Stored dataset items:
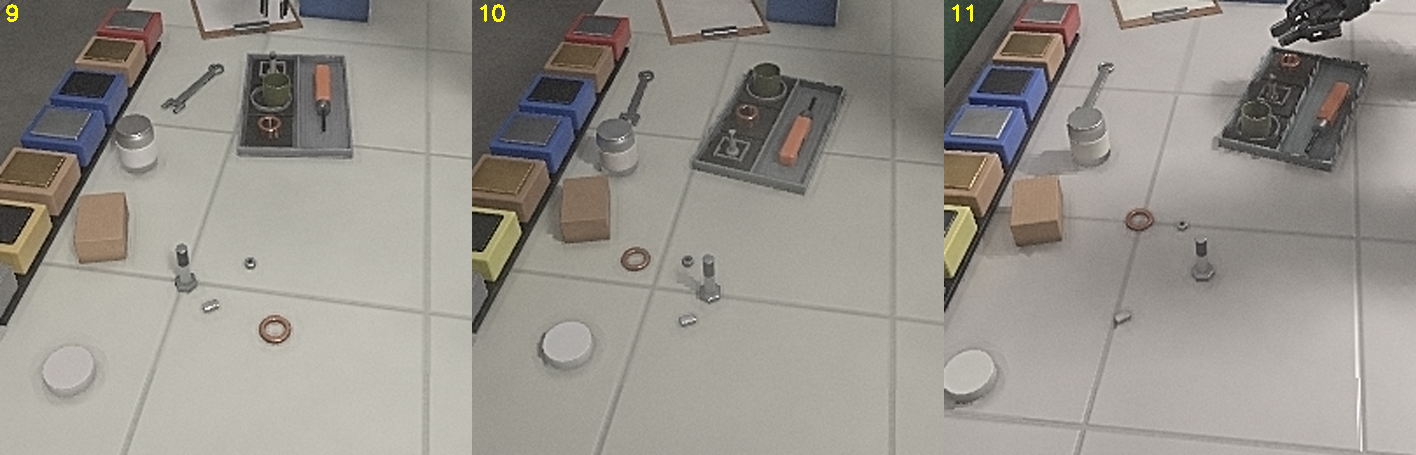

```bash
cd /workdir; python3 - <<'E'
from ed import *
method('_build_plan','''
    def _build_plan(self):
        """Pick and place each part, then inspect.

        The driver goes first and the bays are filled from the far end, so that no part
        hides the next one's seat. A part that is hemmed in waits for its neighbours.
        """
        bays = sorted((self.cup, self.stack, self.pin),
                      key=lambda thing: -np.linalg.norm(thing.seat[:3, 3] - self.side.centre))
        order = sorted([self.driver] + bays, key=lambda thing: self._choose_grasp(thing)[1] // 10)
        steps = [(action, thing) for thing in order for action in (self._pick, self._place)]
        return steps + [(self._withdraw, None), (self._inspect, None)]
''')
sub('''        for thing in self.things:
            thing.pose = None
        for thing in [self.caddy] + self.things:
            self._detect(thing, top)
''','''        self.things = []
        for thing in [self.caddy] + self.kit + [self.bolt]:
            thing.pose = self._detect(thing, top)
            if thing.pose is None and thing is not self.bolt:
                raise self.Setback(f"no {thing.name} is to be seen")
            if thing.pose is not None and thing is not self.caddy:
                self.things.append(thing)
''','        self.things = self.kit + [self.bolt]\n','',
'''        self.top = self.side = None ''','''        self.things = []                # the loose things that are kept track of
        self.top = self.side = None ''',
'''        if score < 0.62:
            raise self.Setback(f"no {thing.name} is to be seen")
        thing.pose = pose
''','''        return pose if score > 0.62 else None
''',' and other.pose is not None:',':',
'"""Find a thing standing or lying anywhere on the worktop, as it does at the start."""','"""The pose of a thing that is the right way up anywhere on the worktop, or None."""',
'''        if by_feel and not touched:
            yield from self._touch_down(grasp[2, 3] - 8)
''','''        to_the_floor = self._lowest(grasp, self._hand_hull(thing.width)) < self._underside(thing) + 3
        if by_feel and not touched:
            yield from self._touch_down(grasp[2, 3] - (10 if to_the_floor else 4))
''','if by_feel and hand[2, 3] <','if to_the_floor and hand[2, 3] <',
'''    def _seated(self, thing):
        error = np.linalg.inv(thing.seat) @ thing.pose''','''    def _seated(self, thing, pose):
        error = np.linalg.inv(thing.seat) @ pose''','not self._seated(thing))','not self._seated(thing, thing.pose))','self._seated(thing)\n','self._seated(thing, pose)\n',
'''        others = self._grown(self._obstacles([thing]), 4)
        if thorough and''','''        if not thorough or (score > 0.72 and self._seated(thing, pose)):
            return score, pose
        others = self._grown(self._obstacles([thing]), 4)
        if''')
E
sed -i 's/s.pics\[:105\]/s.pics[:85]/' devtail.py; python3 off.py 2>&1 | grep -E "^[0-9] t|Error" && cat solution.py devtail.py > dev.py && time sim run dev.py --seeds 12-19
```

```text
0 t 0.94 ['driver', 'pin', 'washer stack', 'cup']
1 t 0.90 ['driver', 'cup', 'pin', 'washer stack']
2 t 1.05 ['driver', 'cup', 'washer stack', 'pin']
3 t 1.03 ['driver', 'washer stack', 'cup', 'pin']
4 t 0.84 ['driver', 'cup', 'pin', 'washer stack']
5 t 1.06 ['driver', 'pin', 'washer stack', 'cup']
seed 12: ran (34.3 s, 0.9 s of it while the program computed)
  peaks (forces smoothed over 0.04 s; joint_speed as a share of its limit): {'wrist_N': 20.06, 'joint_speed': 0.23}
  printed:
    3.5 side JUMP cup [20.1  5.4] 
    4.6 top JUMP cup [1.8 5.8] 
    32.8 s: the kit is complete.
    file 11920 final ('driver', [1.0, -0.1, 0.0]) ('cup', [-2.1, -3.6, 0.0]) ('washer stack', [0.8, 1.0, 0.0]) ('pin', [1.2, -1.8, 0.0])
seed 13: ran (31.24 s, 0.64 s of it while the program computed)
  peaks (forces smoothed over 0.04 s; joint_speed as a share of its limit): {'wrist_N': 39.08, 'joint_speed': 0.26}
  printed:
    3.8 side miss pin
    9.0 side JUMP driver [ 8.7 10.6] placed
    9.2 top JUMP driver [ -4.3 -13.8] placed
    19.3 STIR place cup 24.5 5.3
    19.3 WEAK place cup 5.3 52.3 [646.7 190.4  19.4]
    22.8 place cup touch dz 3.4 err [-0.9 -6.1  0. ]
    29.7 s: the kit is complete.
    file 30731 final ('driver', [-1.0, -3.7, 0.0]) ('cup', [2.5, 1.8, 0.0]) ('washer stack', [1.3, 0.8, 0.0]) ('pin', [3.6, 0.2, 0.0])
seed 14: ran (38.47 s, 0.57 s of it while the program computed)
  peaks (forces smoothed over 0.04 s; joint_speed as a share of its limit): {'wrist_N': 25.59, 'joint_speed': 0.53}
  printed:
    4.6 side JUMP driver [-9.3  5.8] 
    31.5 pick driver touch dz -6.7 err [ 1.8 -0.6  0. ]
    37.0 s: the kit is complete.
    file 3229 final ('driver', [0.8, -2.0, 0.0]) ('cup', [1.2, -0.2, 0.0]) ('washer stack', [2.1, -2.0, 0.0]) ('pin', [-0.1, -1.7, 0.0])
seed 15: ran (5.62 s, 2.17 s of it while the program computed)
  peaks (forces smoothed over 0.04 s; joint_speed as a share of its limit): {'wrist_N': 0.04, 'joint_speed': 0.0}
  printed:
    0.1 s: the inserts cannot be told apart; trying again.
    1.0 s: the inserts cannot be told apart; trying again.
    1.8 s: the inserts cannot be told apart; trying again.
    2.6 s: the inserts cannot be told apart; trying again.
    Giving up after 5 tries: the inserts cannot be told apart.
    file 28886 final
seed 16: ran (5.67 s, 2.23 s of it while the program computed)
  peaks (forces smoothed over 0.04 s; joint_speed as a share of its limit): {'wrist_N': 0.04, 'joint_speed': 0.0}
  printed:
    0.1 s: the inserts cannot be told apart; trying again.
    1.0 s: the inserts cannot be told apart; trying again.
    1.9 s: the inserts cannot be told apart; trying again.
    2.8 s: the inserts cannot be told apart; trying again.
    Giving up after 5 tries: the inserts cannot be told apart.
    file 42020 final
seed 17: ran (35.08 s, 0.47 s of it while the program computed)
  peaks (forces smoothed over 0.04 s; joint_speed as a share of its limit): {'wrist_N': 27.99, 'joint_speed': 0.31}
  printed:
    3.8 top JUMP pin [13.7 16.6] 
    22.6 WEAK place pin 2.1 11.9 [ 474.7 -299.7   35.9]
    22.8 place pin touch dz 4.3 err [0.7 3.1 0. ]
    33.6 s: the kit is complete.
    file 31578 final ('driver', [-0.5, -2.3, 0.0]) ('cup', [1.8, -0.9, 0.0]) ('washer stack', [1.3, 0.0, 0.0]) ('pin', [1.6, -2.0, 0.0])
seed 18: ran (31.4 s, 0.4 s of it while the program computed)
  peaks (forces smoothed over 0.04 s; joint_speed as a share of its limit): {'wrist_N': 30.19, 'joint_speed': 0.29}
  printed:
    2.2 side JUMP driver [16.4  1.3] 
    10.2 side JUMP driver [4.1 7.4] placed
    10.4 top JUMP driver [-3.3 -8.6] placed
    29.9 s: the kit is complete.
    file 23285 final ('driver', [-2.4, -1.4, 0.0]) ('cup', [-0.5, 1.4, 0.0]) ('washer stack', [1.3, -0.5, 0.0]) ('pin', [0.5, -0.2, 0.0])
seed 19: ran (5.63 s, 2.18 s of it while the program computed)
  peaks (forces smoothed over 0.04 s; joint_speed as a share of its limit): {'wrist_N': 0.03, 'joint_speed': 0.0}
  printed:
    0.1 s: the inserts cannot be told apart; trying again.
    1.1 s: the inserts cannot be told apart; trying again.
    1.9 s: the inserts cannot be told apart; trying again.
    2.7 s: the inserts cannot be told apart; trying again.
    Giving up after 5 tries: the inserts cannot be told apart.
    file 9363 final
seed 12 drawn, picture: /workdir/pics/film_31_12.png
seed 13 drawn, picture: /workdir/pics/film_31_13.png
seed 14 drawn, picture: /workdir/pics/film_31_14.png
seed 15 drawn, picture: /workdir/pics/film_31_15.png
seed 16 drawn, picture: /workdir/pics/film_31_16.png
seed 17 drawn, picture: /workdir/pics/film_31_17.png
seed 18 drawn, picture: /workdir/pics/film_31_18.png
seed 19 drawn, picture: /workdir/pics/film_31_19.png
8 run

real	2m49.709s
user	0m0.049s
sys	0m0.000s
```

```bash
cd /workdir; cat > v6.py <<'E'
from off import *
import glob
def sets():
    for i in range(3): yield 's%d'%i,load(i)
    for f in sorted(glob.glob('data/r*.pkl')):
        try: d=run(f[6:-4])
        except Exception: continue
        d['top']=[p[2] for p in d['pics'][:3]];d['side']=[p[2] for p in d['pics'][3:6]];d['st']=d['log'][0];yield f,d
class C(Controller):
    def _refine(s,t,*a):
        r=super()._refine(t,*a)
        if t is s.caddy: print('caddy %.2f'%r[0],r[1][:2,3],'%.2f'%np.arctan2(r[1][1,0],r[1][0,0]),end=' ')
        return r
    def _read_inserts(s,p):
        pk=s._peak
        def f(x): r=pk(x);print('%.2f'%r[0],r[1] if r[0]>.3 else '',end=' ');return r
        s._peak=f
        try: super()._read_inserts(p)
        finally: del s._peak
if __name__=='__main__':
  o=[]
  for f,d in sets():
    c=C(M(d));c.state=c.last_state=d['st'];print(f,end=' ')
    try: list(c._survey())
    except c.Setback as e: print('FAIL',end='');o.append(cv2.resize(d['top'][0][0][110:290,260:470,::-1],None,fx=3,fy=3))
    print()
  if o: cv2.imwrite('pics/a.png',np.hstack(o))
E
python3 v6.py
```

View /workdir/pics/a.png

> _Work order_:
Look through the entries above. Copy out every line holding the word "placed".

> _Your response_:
    9.0 side JUMP driver [ 8.7 10.6] placed
    9.2 top JUMP driver [ -4.3 -13.8] placed
    10.2 side JUMP driver [4.1 7.4] placed
    10.4 top JUMP driver [-3.3 -8.6] placed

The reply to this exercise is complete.